A shade of regret saddened her face for an instant.
"But a body has always got somethin' to be glad over," she mused: "there's havin' them, such pleasant company, here tonight, and Pa and Nancy so agreeable, and—and Mr. Lindsay a comin' to stay with us a Saturday."
The sudden warmth that came into her heart brought a faint heat to her cheeks. She remembered something Mr. Lindsay had said to her when he sat beside her in her buggy on the way to Callie Brock's burial, in the last month of the summer. On that occasion, he had no way to go and some one had pointed out to him a vacant seat in Miss Lucy's buggy.
It was something about the loneliness of a man with no home ties, and the look that accompanied the words was responsible, though Miss Lucy did not realize it herself, for the various soft-hued and pretty "remnants" she had bought and made into waists for everyday wear for herself,—waists Miss Nancy supposed were long since sold to the negroes in Plumville, to whose trade Miss Lucy catered. In reality they were locked in Miss Lucy's trunk, away from chance of Miss Nancy's revilement of their colors and rebukement of her for extravagance. Miss Nancy herself wore prints, patched, and faded to a nondescript brown, for everyday.

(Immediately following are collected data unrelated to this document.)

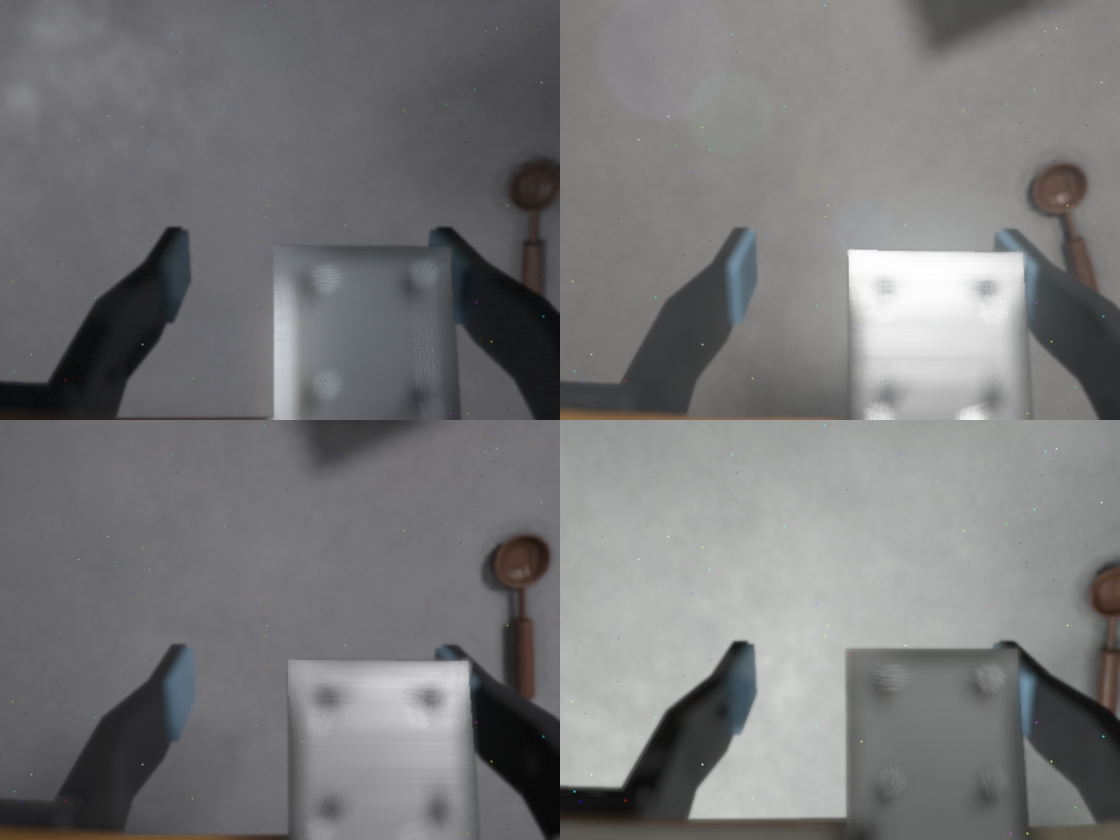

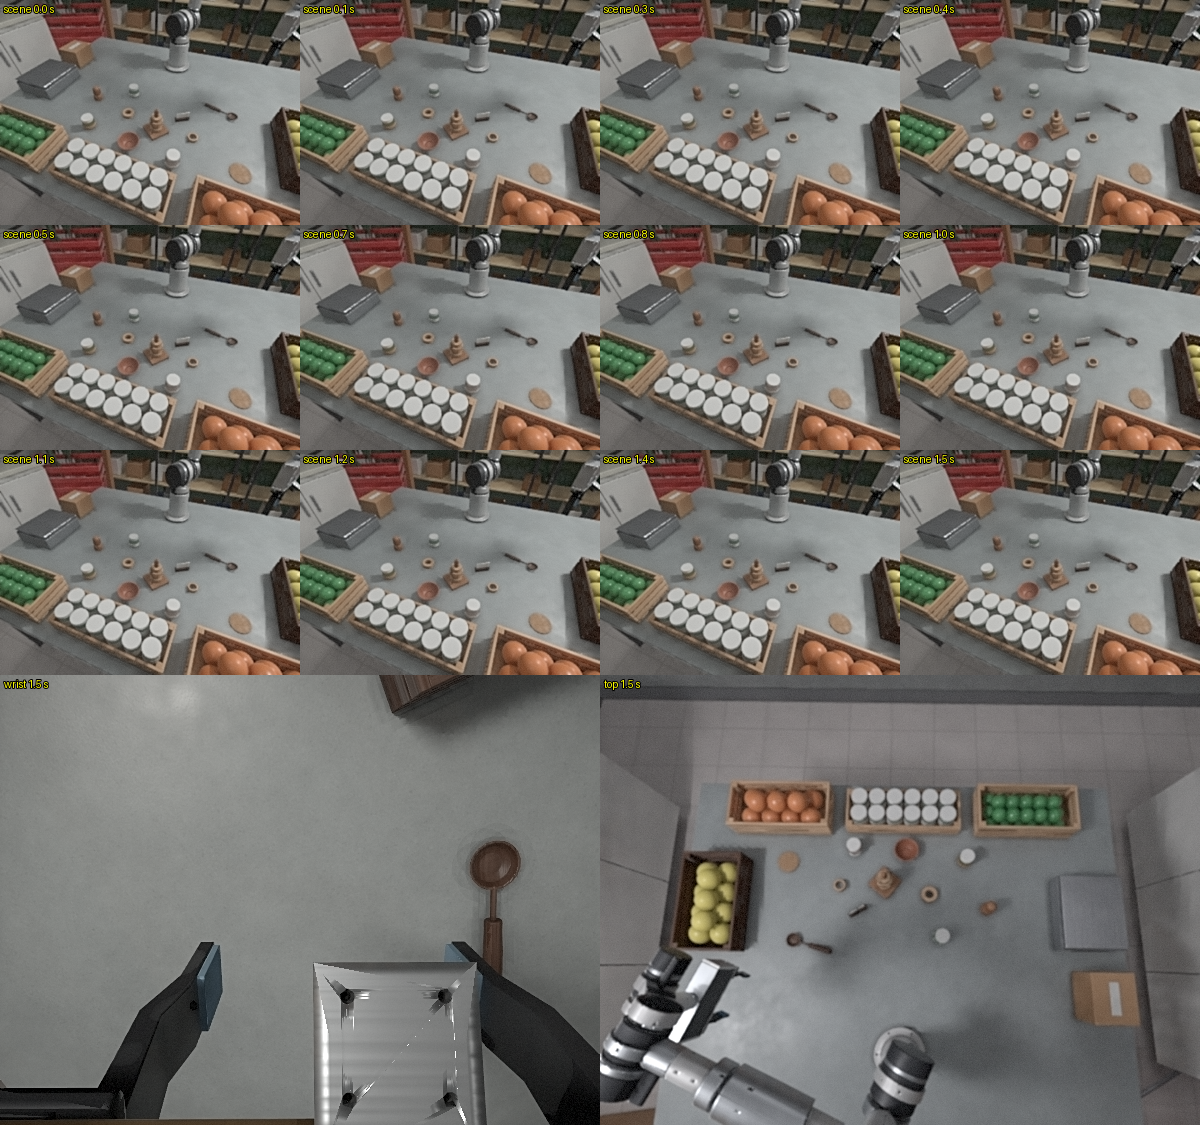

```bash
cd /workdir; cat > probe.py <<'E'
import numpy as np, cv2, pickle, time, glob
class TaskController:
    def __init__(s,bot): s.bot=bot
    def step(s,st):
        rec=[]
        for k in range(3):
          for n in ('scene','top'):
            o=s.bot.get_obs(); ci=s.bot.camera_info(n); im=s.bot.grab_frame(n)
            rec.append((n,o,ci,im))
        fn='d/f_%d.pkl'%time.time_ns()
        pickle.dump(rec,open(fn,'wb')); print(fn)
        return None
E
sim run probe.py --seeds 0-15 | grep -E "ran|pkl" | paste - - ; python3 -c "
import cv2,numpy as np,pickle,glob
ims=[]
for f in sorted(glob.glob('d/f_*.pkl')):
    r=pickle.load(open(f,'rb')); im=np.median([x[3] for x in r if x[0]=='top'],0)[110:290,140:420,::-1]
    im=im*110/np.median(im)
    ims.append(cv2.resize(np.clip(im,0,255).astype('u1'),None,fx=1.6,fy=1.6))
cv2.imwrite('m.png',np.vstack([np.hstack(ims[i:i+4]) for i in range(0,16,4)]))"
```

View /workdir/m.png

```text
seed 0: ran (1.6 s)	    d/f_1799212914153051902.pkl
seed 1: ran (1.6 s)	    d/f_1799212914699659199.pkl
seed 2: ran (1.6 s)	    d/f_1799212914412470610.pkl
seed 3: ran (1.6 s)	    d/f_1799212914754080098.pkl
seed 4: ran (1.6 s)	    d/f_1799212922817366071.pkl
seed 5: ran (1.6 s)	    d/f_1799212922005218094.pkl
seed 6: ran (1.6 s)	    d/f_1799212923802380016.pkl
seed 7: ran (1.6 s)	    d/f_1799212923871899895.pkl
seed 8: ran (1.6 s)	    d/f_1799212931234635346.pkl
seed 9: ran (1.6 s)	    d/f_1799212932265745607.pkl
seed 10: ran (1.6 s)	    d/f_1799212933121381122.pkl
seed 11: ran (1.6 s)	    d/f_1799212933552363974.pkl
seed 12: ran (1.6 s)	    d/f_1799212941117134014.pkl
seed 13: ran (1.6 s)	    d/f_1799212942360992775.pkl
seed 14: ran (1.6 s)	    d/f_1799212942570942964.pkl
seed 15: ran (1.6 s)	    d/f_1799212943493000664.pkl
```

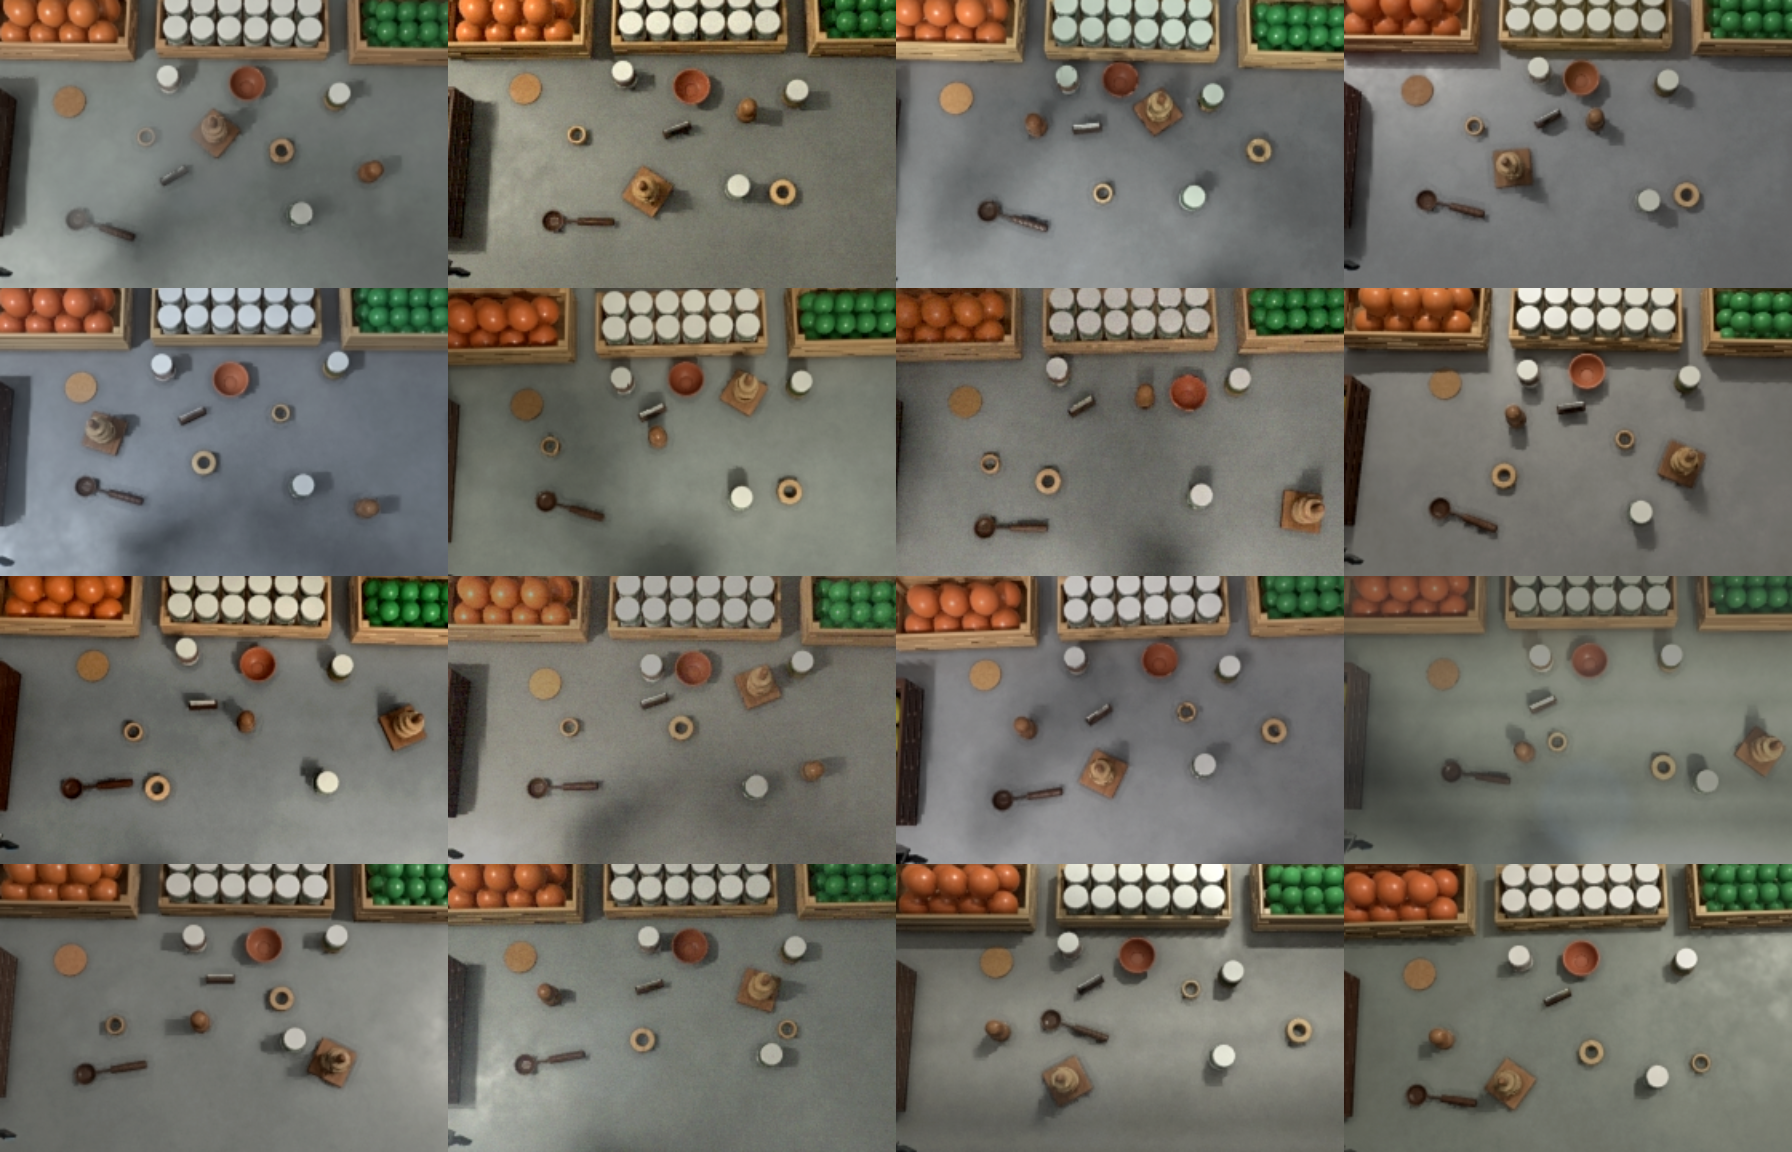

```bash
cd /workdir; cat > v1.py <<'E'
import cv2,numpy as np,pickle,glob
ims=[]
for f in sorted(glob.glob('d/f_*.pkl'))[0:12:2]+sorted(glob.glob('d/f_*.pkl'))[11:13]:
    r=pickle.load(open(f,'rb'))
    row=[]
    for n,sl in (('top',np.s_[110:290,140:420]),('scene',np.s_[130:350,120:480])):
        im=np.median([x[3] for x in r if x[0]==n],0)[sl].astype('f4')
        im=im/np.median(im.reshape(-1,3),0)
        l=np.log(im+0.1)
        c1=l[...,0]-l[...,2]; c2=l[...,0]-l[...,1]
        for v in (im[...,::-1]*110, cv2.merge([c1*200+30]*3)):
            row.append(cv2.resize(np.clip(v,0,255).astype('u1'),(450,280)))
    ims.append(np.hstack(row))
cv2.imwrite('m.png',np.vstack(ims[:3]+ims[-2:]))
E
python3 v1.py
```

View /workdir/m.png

Miss Lucy went to the end window of her room and looked wistfully out on the coal-shed with its meager pile.
"I wish," she said to herself, "considerin' we ain't got no wood hardly on the place, Nancy and Pa'd agreed to get a little more coal, so's we could have bigger fires when we are all a settin' around when the work's done up, and could set up later of nights."
CHAPTER III
At the Stripping-House
"It is easy to tell the toiler
How best he can carry his pack:
But no one can rate a burden's weight
Until it has been on his back."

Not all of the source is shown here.